In Parts 1 and 2 of this article, we discussed how the majority of Directors’ & Officers’ (D&O) Liability Insurance policies on the market today exclude the most common lawsuits facing homeowners associations, and the value of having a policy tailored to an HOA.
What is “failure to procure insurance” and why does it matter to an HOA?
Failure to procure insurance is an another example of a common D&O claim that is excluded from the commercial property and liability package policy endorsed for D&O. However, such claims are covered by the stand-alone D&O policy like the one offered through Ian H. Graham and underwritten by CNA. This type of claim can occur when an HOA board approves an insurance policy (typically for community-owned property) and the property or risk is underinsured. Then there is a catastrophic claim such as a fire, hurricane, or flood. “If the board failed to procure the correct insurance, they could be held liable for the difference,” said Kim Angeli, President of Powell, Angeli and Langford Insurance in Raleigh, NC. “That’s another example of a claim that’s specifically excluded on most D&O policies, but covered by the CNA policy offered through Ian H. Graham.”
Can your homeowners afford a special assessment due to a D&O liability claim?

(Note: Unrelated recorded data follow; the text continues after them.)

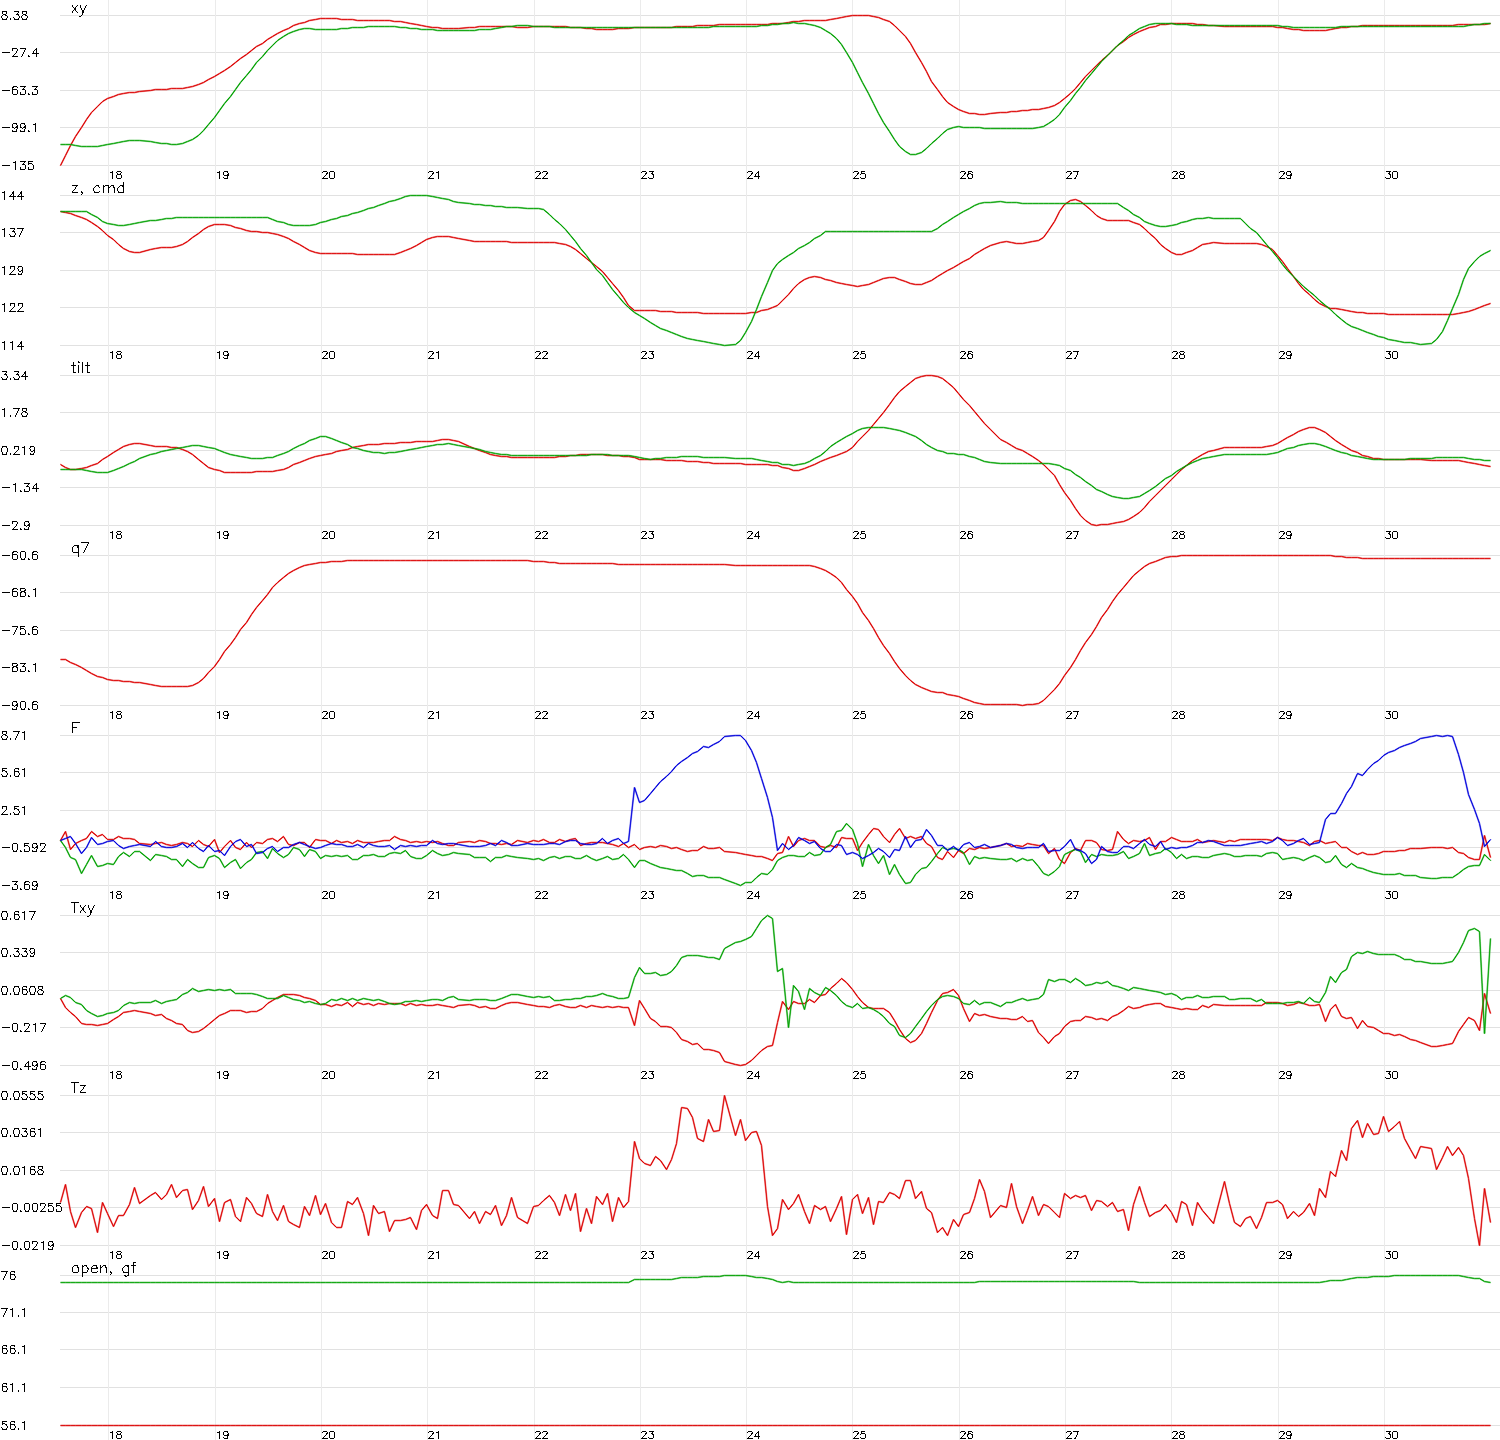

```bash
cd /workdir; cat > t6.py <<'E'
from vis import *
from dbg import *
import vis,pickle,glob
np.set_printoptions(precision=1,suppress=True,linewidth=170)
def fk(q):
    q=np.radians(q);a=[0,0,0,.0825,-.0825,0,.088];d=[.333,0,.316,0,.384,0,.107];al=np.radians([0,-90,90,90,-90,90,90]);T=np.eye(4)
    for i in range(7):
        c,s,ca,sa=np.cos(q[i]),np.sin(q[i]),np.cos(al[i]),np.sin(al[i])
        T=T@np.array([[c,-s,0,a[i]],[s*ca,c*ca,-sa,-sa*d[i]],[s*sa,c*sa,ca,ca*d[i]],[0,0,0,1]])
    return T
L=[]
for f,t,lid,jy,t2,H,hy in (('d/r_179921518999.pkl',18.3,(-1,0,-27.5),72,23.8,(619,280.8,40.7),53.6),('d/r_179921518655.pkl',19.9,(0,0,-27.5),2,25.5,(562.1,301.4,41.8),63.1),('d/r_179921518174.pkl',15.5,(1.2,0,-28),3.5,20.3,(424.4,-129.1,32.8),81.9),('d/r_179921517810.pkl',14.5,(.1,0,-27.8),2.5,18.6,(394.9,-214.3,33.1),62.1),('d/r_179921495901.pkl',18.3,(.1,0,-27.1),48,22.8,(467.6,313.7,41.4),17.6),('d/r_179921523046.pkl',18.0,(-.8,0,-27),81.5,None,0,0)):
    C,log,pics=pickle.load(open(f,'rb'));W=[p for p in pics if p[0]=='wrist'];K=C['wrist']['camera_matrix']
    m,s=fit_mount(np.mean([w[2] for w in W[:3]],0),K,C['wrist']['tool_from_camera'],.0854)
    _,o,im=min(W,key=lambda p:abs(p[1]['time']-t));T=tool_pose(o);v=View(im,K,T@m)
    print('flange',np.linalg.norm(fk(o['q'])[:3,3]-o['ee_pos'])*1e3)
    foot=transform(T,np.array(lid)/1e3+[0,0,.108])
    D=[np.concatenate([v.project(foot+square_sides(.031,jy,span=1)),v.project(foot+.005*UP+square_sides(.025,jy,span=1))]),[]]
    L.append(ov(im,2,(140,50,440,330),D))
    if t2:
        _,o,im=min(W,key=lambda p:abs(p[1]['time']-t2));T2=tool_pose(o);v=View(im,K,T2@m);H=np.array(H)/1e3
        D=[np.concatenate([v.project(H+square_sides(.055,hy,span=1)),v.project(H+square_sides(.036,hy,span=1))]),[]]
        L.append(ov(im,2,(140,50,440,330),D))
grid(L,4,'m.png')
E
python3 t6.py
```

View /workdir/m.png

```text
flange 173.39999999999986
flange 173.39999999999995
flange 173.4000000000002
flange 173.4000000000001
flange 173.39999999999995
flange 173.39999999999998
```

One of the hidden consequences of a special assessment is that it can hurt the homeowners’ ability to sell their unit. Today, mortgage companies are asking if a special assessment has been done in the HOA before they will approve a loan. “This is a huge deal at the moment,” said Angeli. “We have unit owners who can’t sell their units. The mortgage companies who got burned in the financial meltdown now want to know how many people rent in the community, when the last special assessment was, and how much it was. If they do not like the answers, they do not approve the loan.” Having the appropriate D&O liability coverage should be important to everyone in the HOA, not just board members. Because it provides more coverage, it helps the community avoid special assessments, thereby protecting the entire community and its ability to buy and sell property within the HOA.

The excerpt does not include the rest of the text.